Single by Gene Thomas
- B-side: "Everynight"
- Released: 1961
- Recorded: 1961
- Studio: Gold Star (Houston, Texas)
- Genre: Pop
- Length: 2:15
- Label: Venus Records
- Songwriter: Gene Thomas
- Producer: Bill Quinn

Gene Thomas singles chronology
|  | "Sometime" (1961) | "Lamp Of Love" (1961) |

= Sometime (Gene Thomas song) =

"Sometime" is a song written by Gene Thomas, originally released by Venus Records in 1961. After it enjoyed regional success, it was reissued on the United Artists label. The song became a top 100 hit on the national chart. The song was later covered by Doug Sahm and by the Flamin' Groovies.

==Recording and release==
"Sometime" was recorded during Gene Thomas' first session at Gold Star Studios in Houston, Texas, produced by Bill Quinn. Thomas wrote the lyrics, while his performance was influenced by the contemporary success of Joe Barry and Rod Bernard.

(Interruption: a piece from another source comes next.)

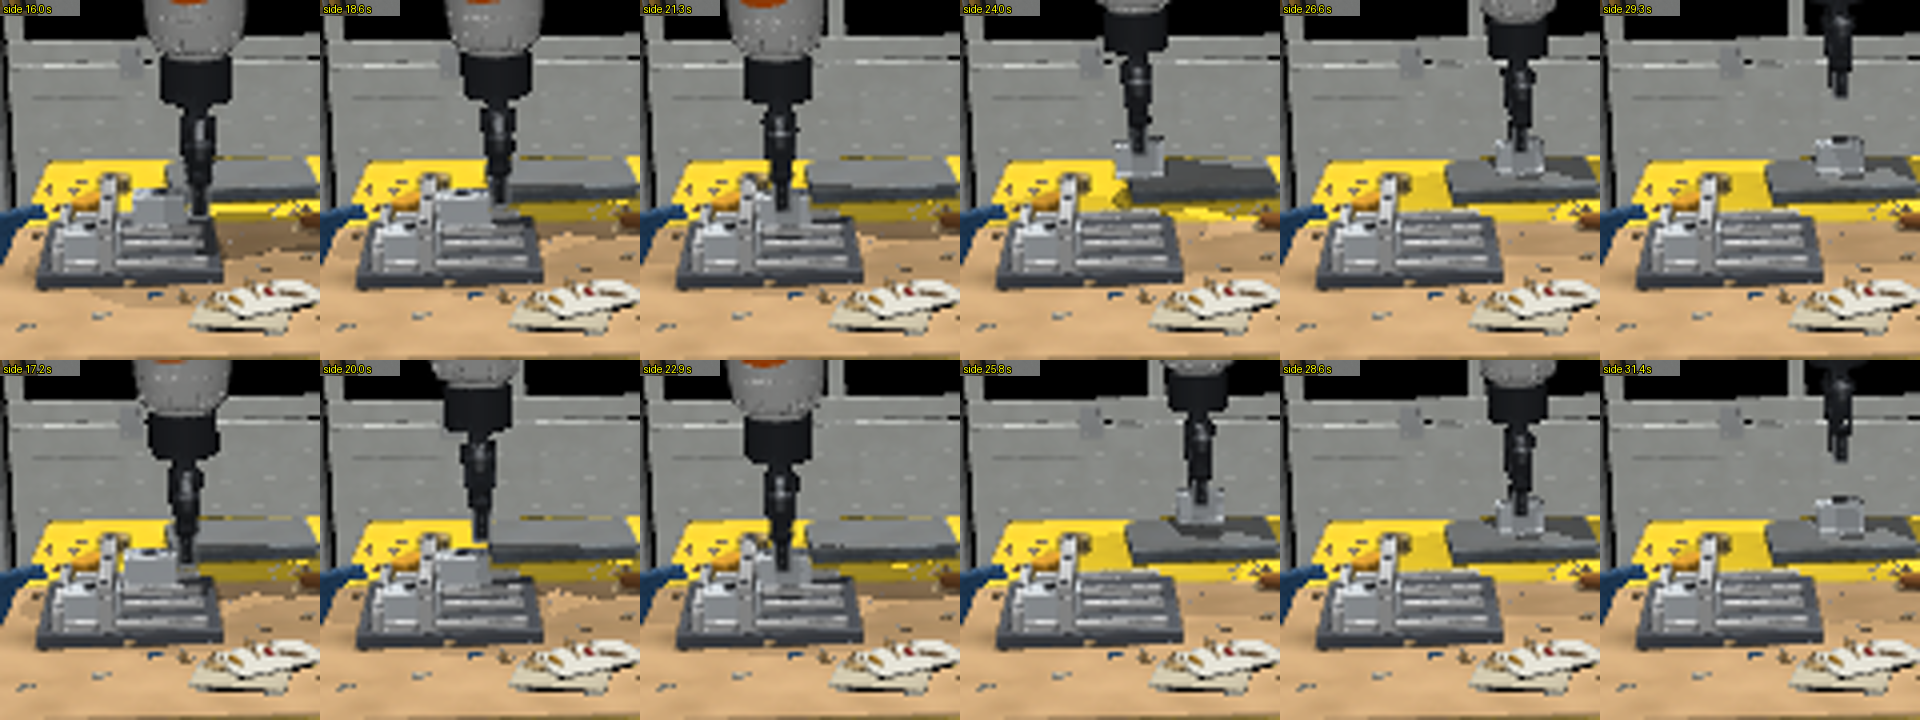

The song was credited to "Thomasson" (the real surname of Thomas) and published by Grand Prize Music. The flipside featured another Thomas original, "Everynight". It was released on United Artists Records' subsidiary Venus Records in April 1961 (VR 1439), and soon became a local hit throughout Texas. In late July, the Baytown Sun noted it in its rank as the most played in Baytown, Texas and described it as "simple and slightly draggy".

==Critical reception==
Following its regional success, it was reissued on the United Artists label (UA 338). The reissue entered the market in October 1961 and peaked at number fifty-three on the Billboard. The song peaked at number sixty-two on the Cashbox pop singles chart.
Gene Summers recorded a 45 rpm single of the song in 1971 on Maridene Records. Doug Sahm covered the song in his 1976 album Texas Rock For Country Rollers in a medley that included the Thomas song "Cryin' Inside". A review in the Corpus Christi Caller-Times described both songs as "two obscure Texas hits".

The song became the first of two Thomas songs that would turn into national chart hits featuring him as a solo act, before forming with Debbe Neville the duo Gene & Debbe.